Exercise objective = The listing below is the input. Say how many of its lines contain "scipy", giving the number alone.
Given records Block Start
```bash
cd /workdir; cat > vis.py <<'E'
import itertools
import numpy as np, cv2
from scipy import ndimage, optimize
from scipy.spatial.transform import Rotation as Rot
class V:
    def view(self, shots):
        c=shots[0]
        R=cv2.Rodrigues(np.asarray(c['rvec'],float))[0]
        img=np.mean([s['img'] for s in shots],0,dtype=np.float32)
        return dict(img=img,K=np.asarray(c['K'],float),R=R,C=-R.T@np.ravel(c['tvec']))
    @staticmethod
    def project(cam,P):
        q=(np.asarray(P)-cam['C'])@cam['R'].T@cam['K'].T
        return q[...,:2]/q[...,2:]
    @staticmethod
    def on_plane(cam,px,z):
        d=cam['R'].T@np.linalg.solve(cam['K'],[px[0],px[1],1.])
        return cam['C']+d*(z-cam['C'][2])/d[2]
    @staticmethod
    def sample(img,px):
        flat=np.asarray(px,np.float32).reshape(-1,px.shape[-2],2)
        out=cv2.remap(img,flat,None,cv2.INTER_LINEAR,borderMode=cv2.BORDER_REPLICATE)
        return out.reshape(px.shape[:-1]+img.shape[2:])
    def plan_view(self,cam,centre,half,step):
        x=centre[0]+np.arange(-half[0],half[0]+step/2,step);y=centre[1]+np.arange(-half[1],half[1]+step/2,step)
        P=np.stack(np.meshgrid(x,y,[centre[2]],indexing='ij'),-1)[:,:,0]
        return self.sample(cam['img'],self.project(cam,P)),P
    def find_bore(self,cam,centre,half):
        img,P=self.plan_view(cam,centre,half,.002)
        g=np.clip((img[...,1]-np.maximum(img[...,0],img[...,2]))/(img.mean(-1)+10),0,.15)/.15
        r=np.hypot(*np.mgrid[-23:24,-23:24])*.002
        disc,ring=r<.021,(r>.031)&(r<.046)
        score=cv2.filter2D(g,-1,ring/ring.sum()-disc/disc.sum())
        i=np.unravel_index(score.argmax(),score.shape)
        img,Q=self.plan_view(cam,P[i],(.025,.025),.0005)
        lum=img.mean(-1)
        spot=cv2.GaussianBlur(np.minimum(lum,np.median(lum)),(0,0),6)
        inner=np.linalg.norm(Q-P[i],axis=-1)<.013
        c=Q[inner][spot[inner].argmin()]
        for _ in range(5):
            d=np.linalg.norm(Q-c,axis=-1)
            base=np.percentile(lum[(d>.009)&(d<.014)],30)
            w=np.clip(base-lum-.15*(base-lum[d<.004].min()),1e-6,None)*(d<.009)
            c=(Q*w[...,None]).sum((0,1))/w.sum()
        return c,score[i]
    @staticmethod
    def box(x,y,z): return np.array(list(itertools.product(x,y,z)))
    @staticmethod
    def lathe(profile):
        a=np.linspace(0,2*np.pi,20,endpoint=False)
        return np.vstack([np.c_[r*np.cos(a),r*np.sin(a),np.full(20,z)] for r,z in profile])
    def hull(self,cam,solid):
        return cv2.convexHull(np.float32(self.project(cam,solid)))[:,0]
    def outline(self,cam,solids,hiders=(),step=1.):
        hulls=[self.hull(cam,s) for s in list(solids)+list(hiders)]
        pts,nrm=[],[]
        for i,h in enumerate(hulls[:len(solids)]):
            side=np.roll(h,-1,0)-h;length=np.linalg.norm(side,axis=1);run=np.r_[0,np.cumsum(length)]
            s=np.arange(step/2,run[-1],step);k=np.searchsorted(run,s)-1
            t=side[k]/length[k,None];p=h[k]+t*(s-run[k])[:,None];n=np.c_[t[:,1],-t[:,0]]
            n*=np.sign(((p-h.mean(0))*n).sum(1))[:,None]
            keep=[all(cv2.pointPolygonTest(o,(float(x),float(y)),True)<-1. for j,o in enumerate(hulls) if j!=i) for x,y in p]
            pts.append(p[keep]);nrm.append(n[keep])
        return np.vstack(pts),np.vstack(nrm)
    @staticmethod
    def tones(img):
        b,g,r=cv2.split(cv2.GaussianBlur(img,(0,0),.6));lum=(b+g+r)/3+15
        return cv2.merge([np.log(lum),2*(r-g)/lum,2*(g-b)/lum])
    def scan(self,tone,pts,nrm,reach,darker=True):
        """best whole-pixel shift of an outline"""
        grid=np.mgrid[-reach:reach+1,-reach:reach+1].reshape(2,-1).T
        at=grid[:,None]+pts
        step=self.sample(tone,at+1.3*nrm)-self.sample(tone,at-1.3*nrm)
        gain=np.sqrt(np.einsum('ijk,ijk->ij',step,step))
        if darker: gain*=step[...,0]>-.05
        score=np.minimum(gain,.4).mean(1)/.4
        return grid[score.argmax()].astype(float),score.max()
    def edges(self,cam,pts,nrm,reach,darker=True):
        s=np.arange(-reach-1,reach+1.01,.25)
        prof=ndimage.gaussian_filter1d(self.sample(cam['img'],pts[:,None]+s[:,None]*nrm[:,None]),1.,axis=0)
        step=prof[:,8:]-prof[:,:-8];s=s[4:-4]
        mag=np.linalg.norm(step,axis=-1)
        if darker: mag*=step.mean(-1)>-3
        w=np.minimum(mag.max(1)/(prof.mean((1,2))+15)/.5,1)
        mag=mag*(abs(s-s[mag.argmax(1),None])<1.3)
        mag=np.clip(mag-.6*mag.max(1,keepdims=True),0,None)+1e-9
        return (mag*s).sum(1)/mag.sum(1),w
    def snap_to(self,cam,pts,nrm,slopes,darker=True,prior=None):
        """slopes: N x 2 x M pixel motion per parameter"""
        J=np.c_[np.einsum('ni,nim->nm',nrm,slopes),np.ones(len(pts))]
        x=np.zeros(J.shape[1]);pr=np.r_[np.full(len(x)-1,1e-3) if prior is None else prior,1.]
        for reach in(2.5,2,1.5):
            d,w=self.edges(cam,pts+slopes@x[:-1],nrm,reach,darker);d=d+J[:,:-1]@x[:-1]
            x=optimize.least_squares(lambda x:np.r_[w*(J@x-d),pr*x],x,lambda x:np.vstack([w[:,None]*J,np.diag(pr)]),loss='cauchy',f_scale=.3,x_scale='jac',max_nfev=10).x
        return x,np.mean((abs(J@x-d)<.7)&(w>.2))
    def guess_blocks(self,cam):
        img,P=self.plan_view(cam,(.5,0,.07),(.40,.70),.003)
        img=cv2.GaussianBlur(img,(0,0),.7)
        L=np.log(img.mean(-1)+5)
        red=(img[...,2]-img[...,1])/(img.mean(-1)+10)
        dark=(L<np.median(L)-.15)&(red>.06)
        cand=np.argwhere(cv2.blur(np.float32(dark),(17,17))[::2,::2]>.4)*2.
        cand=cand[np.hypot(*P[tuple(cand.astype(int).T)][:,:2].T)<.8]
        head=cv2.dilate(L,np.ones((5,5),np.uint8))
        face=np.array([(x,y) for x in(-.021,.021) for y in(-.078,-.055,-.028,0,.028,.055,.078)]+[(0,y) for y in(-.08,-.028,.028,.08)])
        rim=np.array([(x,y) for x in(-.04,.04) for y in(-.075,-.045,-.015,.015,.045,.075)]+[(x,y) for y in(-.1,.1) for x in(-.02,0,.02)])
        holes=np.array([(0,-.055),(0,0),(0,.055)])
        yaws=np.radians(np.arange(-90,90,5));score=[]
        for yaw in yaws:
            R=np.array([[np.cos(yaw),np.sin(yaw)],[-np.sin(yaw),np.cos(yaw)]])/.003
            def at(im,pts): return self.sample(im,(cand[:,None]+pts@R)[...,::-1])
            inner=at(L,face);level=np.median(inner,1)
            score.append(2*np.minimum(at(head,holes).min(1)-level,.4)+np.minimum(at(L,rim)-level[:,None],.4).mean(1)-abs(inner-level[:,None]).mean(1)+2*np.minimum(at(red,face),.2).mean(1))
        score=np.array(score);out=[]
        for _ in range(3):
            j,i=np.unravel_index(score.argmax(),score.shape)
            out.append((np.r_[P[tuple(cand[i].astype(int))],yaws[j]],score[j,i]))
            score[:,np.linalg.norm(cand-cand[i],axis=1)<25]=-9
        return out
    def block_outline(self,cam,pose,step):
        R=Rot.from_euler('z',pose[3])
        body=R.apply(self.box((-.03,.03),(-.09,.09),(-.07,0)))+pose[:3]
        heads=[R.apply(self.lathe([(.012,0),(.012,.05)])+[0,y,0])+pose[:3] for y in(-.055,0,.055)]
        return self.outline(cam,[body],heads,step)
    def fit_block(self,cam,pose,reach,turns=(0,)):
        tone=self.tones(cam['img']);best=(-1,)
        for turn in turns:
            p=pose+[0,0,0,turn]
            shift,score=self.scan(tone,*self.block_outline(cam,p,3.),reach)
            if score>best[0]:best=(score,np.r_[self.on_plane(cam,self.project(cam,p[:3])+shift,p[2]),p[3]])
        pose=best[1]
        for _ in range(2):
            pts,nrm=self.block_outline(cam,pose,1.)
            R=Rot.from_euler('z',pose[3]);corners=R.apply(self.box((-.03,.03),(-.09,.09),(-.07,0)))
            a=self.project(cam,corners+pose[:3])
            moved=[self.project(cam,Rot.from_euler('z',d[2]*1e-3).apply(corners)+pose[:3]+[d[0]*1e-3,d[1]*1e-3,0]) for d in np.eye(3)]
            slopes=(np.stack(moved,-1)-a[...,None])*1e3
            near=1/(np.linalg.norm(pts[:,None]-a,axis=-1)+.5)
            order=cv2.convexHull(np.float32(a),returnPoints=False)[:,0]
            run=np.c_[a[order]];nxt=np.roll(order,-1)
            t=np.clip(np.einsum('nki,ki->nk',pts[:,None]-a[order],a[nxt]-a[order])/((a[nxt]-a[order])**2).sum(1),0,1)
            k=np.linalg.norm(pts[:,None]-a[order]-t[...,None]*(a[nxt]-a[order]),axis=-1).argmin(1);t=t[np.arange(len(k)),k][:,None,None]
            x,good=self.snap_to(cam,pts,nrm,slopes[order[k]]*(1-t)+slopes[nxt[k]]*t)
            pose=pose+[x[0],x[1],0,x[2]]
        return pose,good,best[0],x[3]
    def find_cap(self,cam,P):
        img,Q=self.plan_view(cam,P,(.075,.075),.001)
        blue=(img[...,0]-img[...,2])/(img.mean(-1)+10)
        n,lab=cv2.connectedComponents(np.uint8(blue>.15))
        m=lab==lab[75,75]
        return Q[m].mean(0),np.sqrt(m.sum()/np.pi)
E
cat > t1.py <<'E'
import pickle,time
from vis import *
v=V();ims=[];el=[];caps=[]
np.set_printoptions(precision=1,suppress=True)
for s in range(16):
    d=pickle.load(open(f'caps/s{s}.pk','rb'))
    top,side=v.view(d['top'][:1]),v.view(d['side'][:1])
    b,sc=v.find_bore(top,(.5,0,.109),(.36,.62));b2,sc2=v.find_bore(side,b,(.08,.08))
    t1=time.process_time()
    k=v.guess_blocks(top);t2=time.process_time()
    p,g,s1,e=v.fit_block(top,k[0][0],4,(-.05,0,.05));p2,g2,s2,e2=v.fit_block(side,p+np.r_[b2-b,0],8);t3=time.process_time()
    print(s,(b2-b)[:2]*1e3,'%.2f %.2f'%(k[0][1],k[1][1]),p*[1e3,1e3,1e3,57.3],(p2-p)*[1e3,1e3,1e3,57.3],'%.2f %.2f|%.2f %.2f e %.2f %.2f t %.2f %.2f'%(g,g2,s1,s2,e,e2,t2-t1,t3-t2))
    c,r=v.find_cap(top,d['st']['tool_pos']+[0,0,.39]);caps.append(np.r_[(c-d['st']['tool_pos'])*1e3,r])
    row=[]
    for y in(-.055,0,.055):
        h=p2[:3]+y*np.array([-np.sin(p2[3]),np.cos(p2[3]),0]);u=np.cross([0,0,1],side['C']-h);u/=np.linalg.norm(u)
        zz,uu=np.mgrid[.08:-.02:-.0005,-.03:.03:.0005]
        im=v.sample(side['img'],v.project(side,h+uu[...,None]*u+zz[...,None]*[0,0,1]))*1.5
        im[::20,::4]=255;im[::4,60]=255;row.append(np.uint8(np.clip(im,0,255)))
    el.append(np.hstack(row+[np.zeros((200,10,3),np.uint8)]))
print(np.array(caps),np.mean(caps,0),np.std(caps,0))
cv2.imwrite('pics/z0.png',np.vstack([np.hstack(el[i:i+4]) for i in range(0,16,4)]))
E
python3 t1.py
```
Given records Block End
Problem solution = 2